Tuesday: drove to Browning where we fueled at a Town Pump. Indian folk were friendly and funny. Guy asked a woman coming out of the bathroom what took so long. “Took a bath,” she chirped. Best Town Pump ever.
Drove through to Kalispell, bought flowers at Rosaurs: Bunches of lilies. Decorated the graves of three aunts, one uncle, and grandparents. From there we drove west on US 2 to Libby, then a few miles later went south on highway 65 to the Ross Cedar Grove. Encountered a guy with a Trump hat who was with some heavily made up old women. One large cedar had freshly fallen, judging from the condition of the branches and the raw look of the splintered trunk.

Near there we stayed the night in a forest service campground, “Bad Medicine Campground.” I put the $16 fee into the available envelope, filled out the form front and back, but the pay station box was duct taped shut. I tore the tape where the slot was, then, murmuring “take my money, goddamn it!” I forced the envelope with payment inside.

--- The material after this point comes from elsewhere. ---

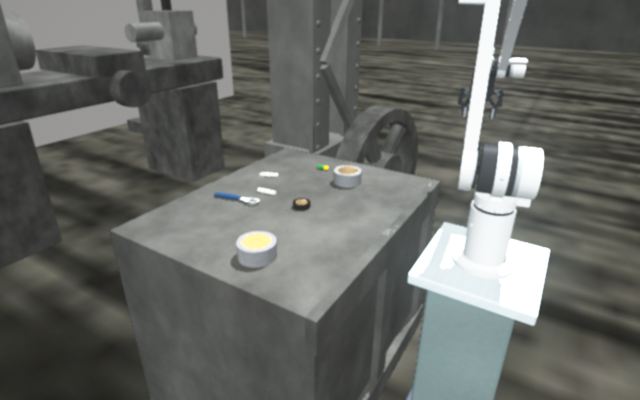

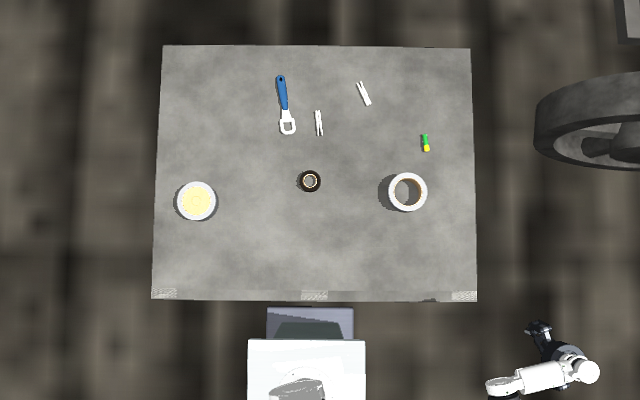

We boondocked that night, as we had no hookups. I did dump our toilet cassette into the outhouse pit. No internet, no cell service, either. We did just fine.
Wednesday we drove south on Hwy 56 to Thompson Falls, Plains, Noxon, Ravalli, then Missoula. Ate lunch at Greenough Park, bought flowers at Albertson’s ($5 for potted chrysanthemums) and decorated CC and Joss Orr’s graves, Hannah Banana Wild’s niche, Steven Struckman, Robert, Helen and Tom Struckman. Only Steven and Robert’s graves have actual remains within.
We then checked in to the KOA out on Reserve, a favorite place for us. After hooking everything up, Penny and I are busily typing and reading, having gone a couple days without good internet access.
Thursday we got freaked out by the wintry weather, so we bought a couple of potted chrysanthemums for the New Chicago cemetery, and boogied south and east. Cemetery in great shape with freshly mowed grass. Gunther pooped near the electrified fence and I picked up same with a bag. We decorated the graves of George C. Meakins and Hans Kofoed.
A freak who lives near the cemetery had a whole bunch of Trump flags. Apparently he is Mormon. Hmmm.

Because of the weather we didn’t go through Anaconda, but returned to Drummond to proceed east to Billings. Made the whole trip from Missoula to Billings in the Hymer on one tank of gas.
Montana seems to be in pretty good shape, despite the divisions caused by politics.